Аммалат стоял как опаленный молниею.
Все, что роптала невнятно его совесть, высказано было ему вдруг и так неожиданно, так жестоко! Он не знал, куда девать очи свои… Там лежала голова Верховского с обвинительною кровью, там виделось укорительное чело хана с печатью мучительной кончины, там встречал он грозные очи ханши… лишь плачущие очи Селтанеты казались ему приветными звездочками сквозь дождевую тучу. К ней-то решился приблизиться он, робко произнеся:
— Селтанета! для тебя совершил я то, за что тебя теряю… Судьба хочет этого — да будет! Одно скажи мне: неужели и ты разлюбила меня? ужели и ты ненавидишь?
Знакомый милый голос проник ее сердце. Селтанета подняла свои ресницы, блистающие слезами, свои глаза, полные тоскою… но, увидев страшное, кровью забрызганное лицо Аммалата, закрыла опять их рукою. Она указала перстом на труп отца, на голову Верховского и твердо сказала:
— Прощай, Аммалат; я жалею тебя, но не могу быть твоею.
Сказав слова сии, она пала без чувств на тело отца.
Вся природная гордость вместе с кровью прилила к сердцу Аммалата. Дух его вспыхнул негодованием.

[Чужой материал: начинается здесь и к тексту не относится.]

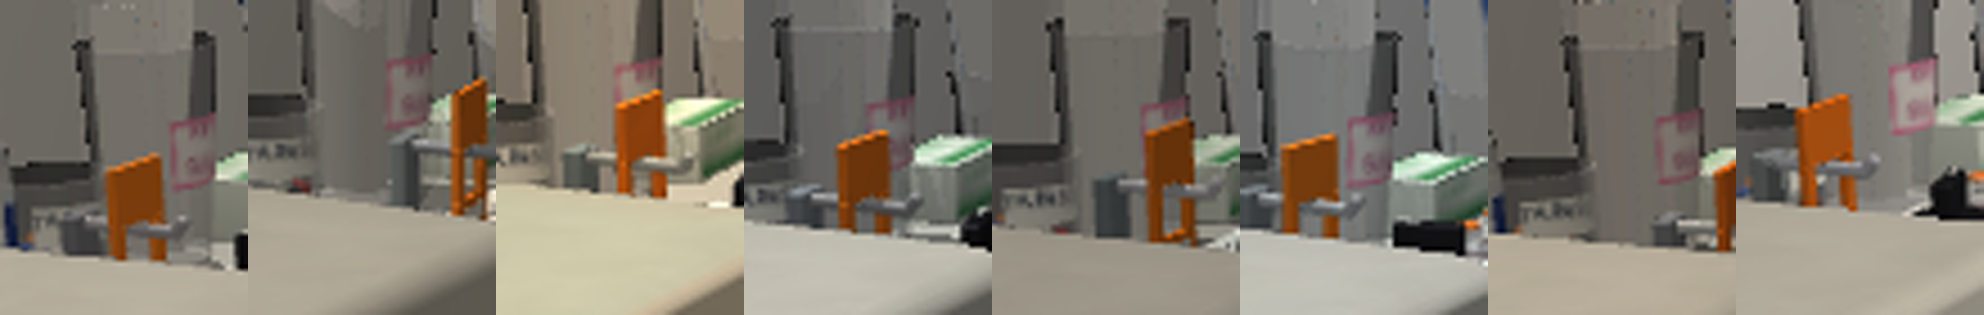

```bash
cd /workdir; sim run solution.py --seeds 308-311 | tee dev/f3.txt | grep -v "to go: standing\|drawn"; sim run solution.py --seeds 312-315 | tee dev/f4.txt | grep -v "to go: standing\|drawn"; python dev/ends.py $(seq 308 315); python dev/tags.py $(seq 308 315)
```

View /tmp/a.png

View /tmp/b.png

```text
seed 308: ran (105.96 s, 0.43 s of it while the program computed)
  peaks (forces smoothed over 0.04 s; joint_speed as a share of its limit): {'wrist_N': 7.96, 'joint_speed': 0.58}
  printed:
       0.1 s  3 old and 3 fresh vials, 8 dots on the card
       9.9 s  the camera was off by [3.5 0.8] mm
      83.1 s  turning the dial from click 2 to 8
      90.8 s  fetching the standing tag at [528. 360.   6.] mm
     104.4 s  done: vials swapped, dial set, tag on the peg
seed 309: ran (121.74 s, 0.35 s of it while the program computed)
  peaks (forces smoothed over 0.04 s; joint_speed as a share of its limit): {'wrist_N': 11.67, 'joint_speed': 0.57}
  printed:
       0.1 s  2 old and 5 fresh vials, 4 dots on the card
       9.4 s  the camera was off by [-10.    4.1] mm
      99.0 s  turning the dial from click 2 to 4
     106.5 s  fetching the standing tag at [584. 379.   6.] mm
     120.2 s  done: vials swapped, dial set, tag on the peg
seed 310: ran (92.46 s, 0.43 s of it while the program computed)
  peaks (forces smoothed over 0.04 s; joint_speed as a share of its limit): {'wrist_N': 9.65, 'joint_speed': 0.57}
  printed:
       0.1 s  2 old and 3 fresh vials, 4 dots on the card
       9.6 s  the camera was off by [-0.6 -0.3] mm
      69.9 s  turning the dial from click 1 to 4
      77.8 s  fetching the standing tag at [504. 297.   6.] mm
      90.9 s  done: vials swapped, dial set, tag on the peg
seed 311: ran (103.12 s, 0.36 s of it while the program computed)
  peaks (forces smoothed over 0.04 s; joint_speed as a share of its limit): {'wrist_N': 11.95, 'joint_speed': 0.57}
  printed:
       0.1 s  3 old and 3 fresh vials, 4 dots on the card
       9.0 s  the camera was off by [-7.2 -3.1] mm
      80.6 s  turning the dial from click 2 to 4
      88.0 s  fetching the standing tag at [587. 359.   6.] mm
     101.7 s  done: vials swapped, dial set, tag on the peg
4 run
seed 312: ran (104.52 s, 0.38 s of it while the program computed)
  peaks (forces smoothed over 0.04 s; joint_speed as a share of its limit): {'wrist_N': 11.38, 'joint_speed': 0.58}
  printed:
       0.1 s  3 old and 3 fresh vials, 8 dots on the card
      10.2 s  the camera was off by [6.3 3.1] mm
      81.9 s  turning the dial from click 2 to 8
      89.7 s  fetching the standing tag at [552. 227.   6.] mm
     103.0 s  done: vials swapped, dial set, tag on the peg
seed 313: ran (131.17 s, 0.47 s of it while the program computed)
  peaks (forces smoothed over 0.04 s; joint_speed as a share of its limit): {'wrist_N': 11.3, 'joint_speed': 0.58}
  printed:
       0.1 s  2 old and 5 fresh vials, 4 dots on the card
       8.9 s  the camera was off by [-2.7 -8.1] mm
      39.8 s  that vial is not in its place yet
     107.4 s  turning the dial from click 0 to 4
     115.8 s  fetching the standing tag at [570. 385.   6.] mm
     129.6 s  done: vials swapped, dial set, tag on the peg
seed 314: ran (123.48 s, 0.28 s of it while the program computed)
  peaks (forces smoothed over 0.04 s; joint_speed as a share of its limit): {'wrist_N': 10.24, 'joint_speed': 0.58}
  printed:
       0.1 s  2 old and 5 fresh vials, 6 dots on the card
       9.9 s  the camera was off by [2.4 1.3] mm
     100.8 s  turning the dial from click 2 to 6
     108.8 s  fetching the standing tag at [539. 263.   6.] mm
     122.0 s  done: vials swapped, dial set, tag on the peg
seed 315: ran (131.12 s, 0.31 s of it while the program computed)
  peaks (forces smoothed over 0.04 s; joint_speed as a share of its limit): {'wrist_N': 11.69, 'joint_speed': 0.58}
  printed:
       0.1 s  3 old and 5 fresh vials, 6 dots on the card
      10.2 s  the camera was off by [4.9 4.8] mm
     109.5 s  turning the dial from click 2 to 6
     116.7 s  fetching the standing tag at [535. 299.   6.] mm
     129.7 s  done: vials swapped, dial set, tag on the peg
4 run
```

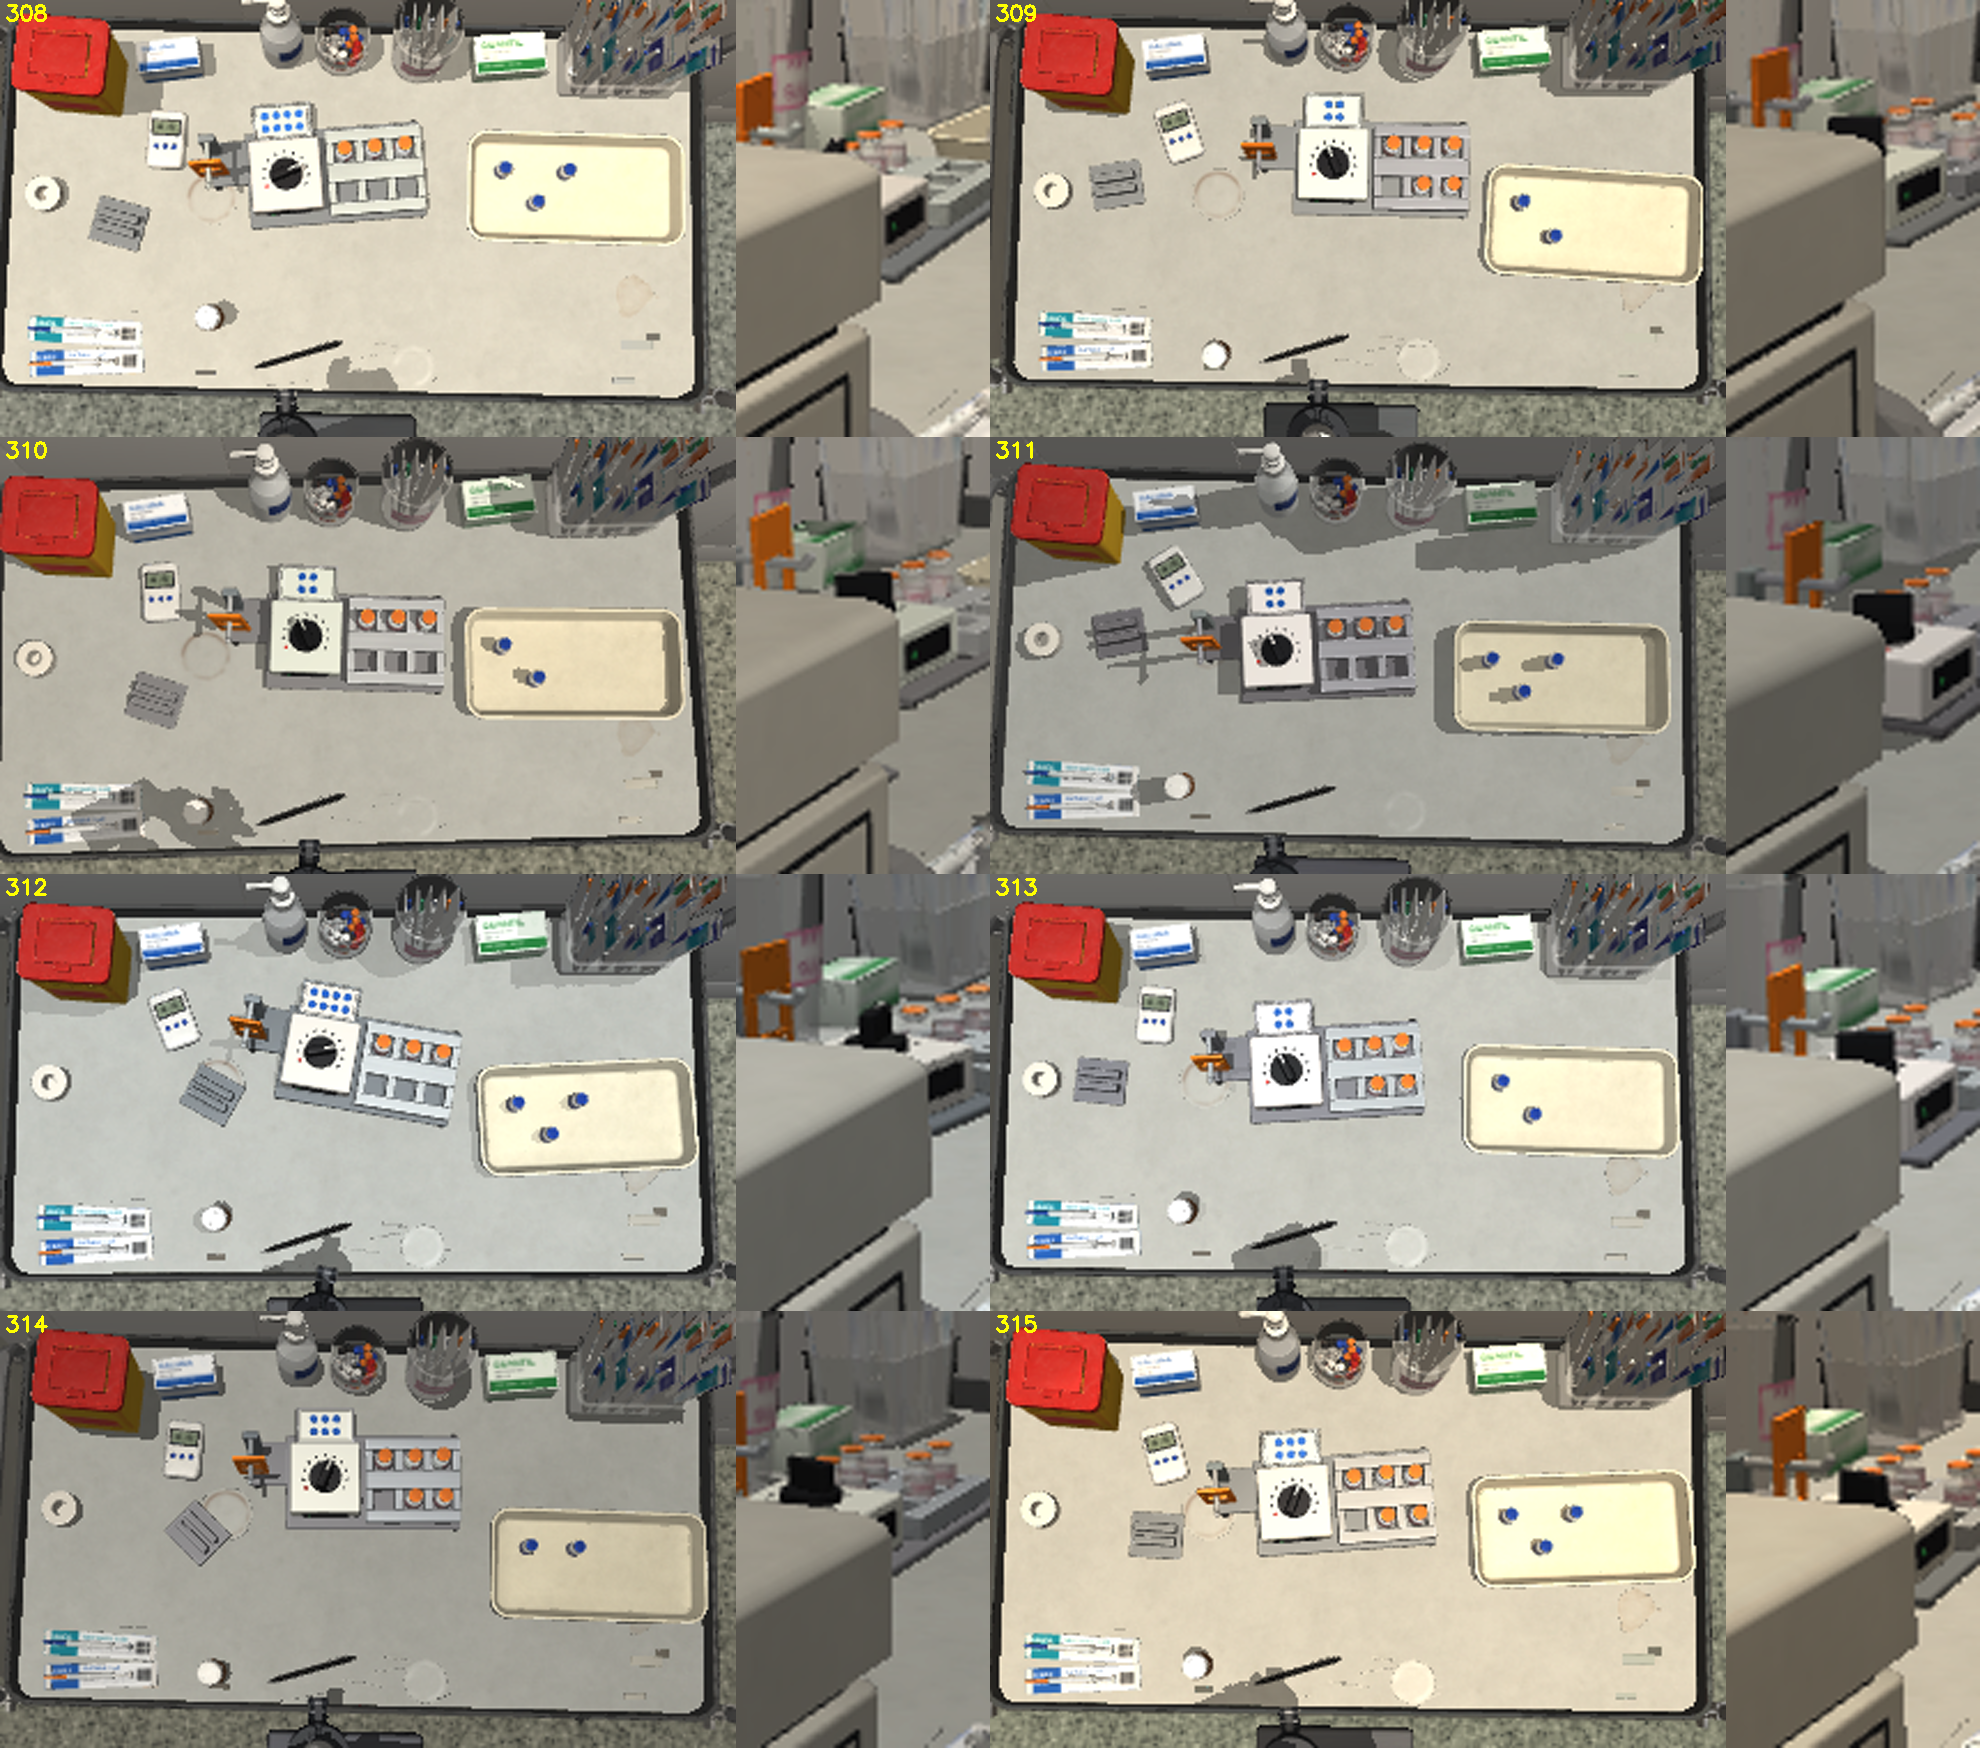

— Так-то принимают меня здесь! — молвил он, бросая презрительный взгляд на обеих женщин. — Так-то исполняют здесь обеты! Я рад, что глаза мои прояснели. Я был слишком прост, когда ценил переходчивую любовь ветреной девушки, слишком терпелив, слушая бредни старой женщины. Вижу, что с Султаном-Ахмет-ханом умерли здесь честь и гостеприимство!
Он вышел гордо. Он дерзко заглядывал в глаза узденей, сжав рукоять кинжала, как будто вызывая их на бой. Все, однако ж, уступали ему дорогу — но, кажется, более избегая его, чем уважая; никто не приветствовал его ни словом, ни знаком. Он вышел на двор, кликнул нукеров своих, безмолвен сел в седло и тихими шагами поехал по пустым улицам Хунзаха.

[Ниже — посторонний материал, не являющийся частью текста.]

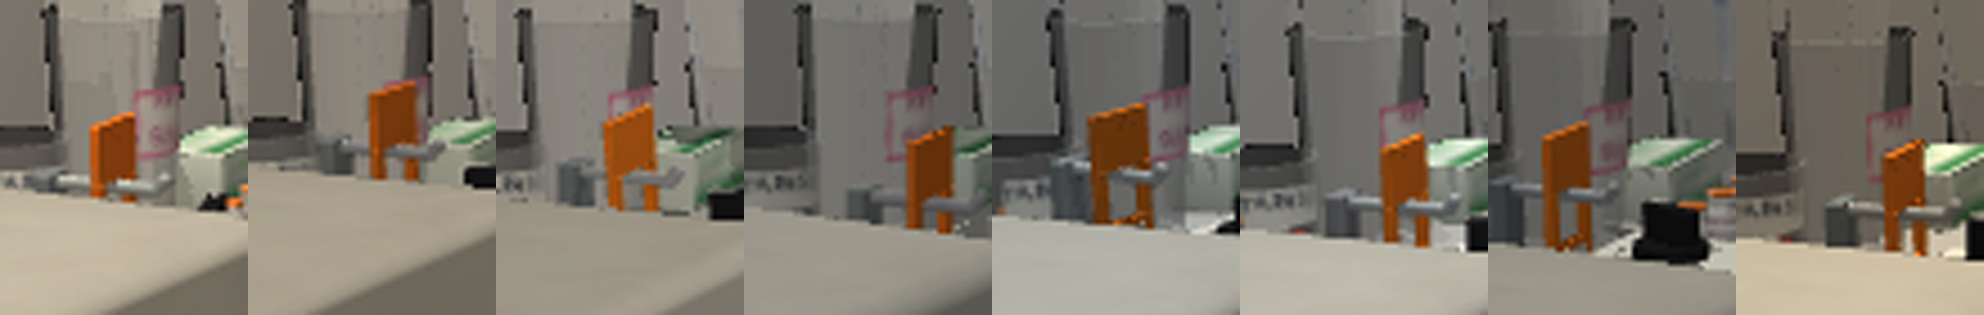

С дороги в последний раз оглянулся он на ханский дом, чернеющий в высоте и мраке… между тем как решетчатые двери блистали огнями. Сердце его облилось кровью, оскорбленное самолюбие вонзило в него железные когти свои, а напрасное злодеяние и любовь, отныне презренная, безнадежная, пролили отраву на раны. С тоскою, с гневом, с сожалением бросил он прощальный взор на гарам, в котором узнал и потерял все радости земные.
— И ты, и ты, Селтанета! — более не мог произнести он. Свинцовая гора лежала на груди… совесть его уже чувствовала страшную руку, на ней тяготеющую; минувшее его ужасало… будущее приводило в трепет… Куда преклонит он свою оцененную голову? Какая земля упокоит кости изгнанника? Не о любви, не о дружбе, не о счастии отныне будет его забота… но о скудной жизни, о скитальческом хлебе… Аммалат хотел плакать: глаза его горели… и, как богач, кипящий в огне, сердце его молило об одной капле, об одной слезинке: залить, утолить нестерпимую жажду… он силился плакать и не мог. Провидение отказало в этой отраде злодеям.